JPMorgan Chase CEO Jamie Dimon sounded a similar tone last week, but his workforce did not strike because he’s been talking this way internally and externally for months and months.
“We want people back to work,” he said at the WSJ’s CEO Council, “and my view is that sometime in September, October it will look just like it did before. And everyone is going to be happy with it, and yes, the commute, you know people don’t like commuting, but so what.” Dimon said remote work “does not work for younger people. It doesn’t work for those who want to hustle, it doesn’t work in terms of spontaneous idea generation.” Saying he returned from an in-person business trip late last year “brimming with ideas” that he wouldn’t have gotten from a Zoom call, Dimon added, “I’m about to cancel all my Zoom meetings. I’m done with it.”
And of course Kurt Vonnegut said it best a couple decades ago: ““Electronic communities build nothing. You wind up with nothing. We are dancing animals.”
I know how hard it is to run a company remotely over the long haul because I’ve been doing it for five years, and I’m going to explain how we do it tomorrow, in an excerpt from my book, An Effort to Understand. I believe that when you see how we do it, with this teeny tiny company, it’ll help you see the dizzying difficulty, if you don’t see it already, of making a larger enterprise sustainably work remotely with the kind of cultural cohesion required to make companies great long-term.
Paul Engleman says
I assume you read Cathy Merrill’s entire op-ed, but did you read the Post article about the staff reaction to it, or are you reacting to the summary in the free corporate newsletter? And why in the world would you cite corporate crybaby billionaire Jamie Fucking Dimon, who just demanded an itemized list of government spending to know exactly how his tax dollars will be spent and whose company — is that one of the ones you think are great? — got a $12 billion taxpayer bailout to survive — as an authority on workplace culture? Do you really think the reason JP Morgan Chase employees don’t go on strike is because of Dimon’s consistent public messaging? I did not read the oped or the Post story or the free newsletter summary, but the paragraph from Merrill that you noted as having many right words contains a bundle of corporate cliches.
David Murray says
I read it all, Paul. The free “corporate newsletter” is published by me, so this is my own summary of all the other articles.

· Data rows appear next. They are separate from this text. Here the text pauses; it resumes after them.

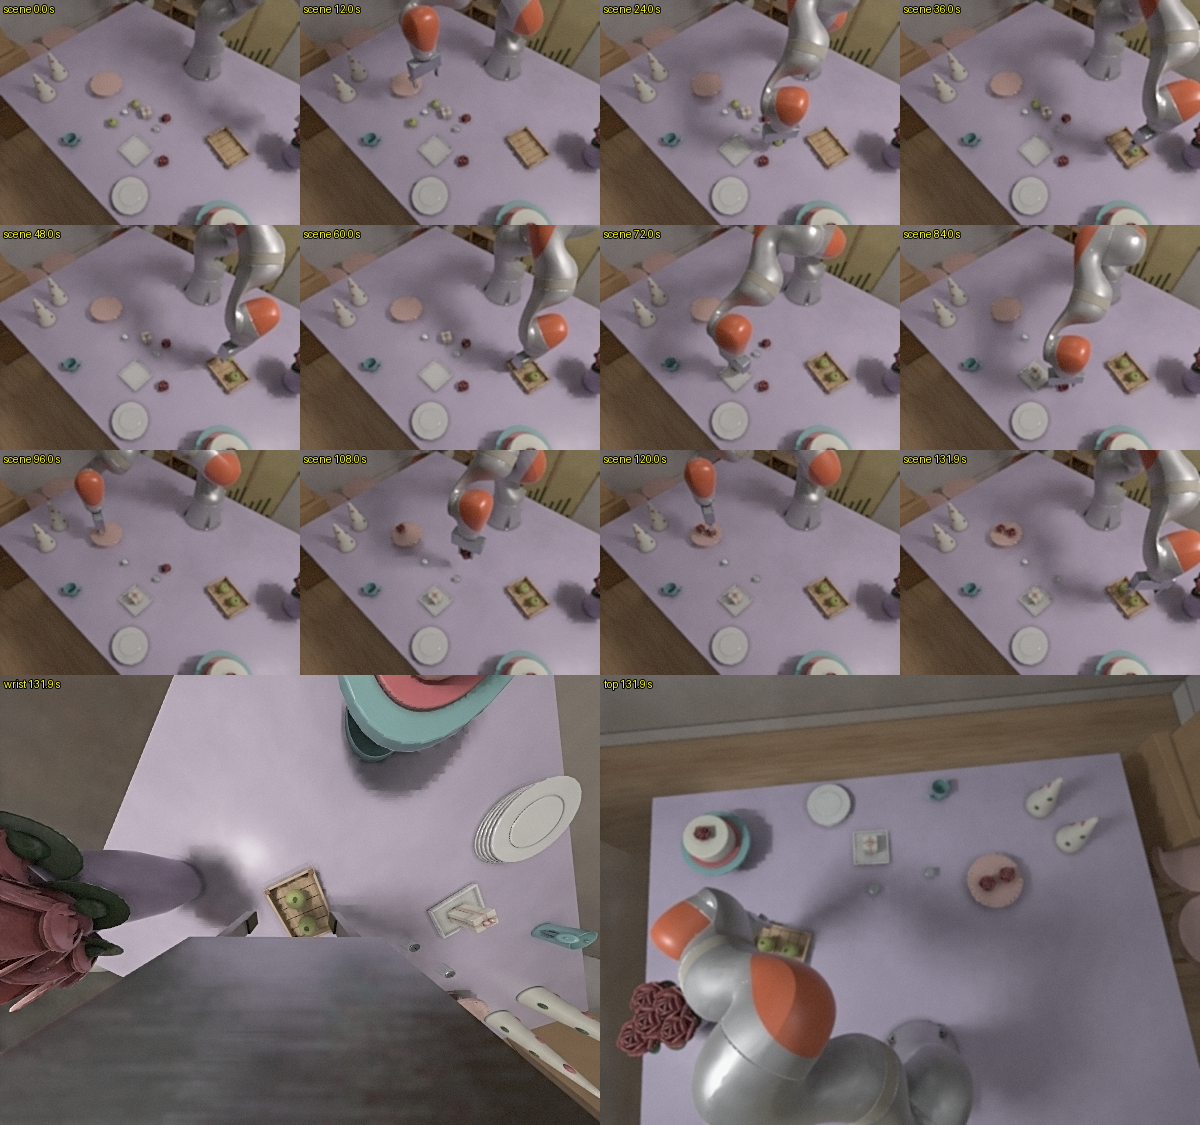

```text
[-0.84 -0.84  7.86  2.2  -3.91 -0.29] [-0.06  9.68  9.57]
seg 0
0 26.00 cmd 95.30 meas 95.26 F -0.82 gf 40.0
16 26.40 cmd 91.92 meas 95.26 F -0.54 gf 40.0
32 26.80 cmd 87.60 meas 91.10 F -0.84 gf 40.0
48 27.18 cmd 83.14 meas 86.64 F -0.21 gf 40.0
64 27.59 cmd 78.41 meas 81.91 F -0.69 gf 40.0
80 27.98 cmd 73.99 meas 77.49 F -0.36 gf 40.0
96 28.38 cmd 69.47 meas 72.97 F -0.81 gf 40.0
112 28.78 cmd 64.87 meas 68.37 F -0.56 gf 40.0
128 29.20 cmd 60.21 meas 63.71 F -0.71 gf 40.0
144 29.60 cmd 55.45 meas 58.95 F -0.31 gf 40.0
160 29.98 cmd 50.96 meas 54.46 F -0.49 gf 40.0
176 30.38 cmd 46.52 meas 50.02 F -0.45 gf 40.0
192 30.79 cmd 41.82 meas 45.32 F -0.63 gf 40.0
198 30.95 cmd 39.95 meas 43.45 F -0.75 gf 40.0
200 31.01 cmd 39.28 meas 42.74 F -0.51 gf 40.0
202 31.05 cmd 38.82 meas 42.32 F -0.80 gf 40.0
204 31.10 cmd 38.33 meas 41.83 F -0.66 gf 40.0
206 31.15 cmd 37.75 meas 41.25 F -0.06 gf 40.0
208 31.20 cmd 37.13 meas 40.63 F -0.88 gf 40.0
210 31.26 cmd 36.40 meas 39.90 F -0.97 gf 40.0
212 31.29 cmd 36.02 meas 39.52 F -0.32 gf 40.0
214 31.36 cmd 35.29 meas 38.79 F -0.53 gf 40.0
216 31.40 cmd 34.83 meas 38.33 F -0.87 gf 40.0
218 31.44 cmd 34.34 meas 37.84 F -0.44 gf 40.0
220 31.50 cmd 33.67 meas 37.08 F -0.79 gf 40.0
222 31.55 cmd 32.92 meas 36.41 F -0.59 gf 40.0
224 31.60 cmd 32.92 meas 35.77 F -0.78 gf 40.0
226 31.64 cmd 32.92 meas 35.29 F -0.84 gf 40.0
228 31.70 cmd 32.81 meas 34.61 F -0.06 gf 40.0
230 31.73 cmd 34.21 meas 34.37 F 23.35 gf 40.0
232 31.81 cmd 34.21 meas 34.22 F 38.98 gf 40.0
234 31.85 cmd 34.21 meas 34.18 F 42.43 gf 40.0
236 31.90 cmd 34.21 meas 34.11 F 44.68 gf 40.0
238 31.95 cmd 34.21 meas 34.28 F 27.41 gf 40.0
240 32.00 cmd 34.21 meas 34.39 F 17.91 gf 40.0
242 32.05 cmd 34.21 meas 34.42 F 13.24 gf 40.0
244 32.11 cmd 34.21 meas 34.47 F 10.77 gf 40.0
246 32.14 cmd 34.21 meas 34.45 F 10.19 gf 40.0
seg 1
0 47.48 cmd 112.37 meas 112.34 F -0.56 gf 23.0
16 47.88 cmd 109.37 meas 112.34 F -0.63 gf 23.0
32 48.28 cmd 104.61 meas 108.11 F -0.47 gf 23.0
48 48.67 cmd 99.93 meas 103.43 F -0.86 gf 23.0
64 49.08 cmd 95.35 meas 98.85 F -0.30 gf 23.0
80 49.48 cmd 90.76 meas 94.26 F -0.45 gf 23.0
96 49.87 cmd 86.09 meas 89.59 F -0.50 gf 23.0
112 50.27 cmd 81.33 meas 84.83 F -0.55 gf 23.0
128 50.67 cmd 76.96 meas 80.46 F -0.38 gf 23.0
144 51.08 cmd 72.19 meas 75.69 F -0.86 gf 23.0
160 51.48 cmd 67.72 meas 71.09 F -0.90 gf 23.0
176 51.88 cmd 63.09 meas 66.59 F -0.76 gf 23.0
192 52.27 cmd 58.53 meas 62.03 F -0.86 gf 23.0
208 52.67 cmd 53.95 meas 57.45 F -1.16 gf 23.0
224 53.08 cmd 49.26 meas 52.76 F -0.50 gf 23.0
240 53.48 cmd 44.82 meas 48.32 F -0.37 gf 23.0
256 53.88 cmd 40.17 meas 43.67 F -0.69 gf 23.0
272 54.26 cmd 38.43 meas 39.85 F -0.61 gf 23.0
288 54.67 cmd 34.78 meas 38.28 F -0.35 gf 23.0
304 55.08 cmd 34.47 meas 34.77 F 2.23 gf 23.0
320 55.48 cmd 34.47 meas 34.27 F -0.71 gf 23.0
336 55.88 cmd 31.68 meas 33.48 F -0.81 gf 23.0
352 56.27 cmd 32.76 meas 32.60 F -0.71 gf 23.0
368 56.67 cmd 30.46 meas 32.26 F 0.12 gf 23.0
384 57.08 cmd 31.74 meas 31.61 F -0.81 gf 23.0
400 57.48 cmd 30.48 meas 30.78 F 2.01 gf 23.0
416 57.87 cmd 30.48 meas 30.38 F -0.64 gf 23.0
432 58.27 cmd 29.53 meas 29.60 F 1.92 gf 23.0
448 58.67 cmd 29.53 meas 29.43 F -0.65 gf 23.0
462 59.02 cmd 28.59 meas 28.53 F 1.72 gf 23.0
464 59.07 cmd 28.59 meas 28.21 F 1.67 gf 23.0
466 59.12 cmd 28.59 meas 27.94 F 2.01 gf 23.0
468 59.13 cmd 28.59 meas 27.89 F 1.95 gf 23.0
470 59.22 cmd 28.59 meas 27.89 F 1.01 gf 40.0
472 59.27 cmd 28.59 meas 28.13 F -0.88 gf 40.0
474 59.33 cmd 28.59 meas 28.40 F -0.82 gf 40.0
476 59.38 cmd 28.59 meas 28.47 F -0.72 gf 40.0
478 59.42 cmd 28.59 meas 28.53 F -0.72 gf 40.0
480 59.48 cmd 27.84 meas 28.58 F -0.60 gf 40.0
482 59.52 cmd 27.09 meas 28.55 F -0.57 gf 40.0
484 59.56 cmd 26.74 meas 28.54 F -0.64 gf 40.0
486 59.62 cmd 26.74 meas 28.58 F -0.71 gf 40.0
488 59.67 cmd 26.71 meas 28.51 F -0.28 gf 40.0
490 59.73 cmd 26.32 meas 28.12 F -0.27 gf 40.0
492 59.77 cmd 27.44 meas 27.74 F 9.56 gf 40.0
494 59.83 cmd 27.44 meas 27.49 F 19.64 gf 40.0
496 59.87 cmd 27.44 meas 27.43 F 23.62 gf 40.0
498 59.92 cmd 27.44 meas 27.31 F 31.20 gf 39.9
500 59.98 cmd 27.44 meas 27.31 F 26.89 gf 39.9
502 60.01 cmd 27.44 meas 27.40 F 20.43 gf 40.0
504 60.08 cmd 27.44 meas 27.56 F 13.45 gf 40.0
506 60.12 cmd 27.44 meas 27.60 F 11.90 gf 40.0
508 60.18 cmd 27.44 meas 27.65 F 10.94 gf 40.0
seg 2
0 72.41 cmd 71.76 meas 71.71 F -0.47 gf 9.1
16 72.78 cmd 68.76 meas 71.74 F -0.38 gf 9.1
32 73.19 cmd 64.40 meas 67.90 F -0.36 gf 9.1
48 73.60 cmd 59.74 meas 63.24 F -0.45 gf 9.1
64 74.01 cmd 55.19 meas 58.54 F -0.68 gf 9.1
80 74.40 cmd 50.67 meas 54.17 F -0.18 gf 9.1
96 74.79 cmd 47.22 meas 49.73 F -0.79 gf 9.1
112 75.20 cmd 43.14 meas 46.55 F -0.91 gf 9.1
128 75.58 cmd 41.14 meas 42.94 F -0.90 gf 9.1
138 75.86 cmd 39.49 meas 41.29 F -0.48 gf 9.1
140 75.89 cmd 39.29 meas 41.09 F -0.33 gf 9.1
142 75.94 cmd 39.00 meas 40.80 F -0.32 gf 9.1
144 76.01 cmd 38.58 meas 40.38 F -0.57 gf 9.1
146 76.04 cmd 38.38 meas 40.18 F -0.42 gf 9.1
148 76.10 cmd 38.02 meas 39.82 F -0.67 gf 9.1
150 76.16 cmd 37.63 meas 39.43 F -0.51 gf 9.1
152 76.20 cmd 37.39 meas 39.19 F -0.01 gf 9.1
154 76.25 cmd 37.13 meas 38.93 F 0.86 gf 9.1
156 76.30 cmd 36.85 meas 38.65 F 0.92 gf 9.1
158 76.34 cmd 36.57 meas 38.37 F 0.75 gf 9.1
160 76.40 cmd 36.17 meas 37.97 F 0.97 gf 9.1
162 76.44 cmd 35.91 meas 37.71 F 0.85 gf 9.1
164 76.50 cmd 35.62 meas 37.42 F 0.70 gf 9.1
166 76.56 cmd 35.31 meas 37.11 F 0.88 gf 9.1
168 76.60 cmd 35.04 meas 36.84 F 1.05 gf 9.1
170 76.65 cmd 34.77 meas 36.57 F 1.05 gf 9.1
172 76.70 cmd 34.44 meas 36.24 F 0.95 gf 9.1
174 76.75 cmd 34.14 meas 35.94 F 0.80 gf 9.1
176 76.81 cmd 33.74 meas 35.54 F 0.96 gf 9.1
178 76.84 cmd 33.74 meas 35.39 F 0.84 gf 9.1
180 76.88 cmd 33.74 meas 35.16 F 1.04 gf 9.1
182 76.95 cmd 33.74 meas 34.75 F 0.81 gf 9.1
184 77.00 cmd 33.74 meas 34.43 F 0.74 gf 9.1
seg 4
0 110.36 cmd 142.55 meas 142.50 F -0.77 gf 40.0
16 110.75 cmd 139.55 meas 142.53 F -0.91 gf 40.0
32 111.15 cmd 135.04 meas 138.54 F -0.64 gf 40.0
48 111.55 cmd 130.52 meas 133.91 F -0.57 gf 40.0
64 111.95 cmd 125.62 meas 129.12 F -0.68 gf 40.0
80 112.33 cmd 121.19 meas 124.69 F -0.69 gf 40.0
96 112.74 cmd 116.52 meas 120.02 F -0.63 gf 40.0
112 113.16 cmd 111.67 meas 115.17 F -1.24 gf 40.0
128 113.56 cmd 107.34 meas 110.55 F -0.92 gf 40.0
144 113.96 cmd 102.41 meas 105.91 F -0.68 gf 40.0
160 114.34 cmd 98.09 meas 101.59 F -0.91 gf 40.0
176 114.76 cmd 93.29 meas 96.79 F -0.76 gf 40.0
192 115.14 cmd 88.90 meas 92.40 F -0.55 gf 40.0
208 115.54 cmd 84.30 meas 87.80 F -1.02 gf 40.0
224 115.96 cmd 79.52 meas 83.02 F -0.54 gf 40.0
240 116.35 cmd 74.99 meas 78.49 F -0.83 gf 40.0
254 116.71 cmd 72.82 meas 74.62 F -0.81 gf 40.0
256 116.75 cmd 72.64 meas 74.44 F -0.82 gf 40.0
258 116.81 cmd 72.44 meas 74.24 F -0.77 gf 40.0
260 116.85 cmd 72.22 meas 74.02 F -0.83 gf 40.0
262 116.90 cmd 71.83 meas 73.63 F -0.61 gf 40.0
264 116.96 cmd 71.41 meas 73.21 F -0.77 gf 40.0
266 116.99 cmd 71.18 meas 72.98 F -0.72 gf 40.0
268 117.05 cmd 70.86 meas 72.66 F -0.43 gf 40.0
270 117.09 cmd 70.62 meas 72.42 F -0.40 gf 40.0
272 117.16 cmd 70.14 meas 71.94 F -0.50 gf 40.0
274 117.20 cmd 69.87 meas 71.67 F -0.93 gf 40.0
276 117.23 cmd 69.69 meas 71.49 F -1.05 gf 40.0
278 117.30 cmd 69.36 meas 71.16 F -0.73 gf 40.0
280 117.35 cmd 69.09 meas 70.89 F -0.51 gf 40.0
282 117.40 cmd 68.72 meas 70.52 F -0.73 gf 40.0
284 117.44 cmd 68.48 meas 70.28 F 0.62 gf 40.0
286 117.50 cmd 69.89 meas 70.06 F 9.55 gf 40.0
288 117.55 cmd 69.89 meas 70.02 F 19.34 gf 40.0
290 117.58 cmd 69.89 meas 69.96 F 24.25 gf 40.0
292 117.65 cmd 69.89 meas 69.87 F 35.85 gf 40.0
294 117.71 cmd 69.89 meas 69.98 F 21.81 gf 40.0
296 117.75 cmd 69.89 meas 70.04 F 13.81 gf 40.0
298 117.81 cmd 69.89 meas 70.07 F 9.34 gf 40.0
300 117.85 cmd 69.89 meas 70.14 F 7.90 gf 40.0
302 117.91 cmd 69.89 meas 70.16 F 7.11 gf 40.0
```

Meanwhile, I think Dimon happens to be right on this, which of course doesn’t mean he’s right on any number of other things.
The paragraph I cite contains no corporate cliches. Just cultural truisms.
What exactly is your beef with the larger point? Do you really think companies can operate on Zoom relationships indefinitely?
Or do you really just hate big companies in general and wish I wouldn’t deign to write about them, or refer to anything they do as “culture.”
The last being a fair point I guess, but one you might make a little more directly.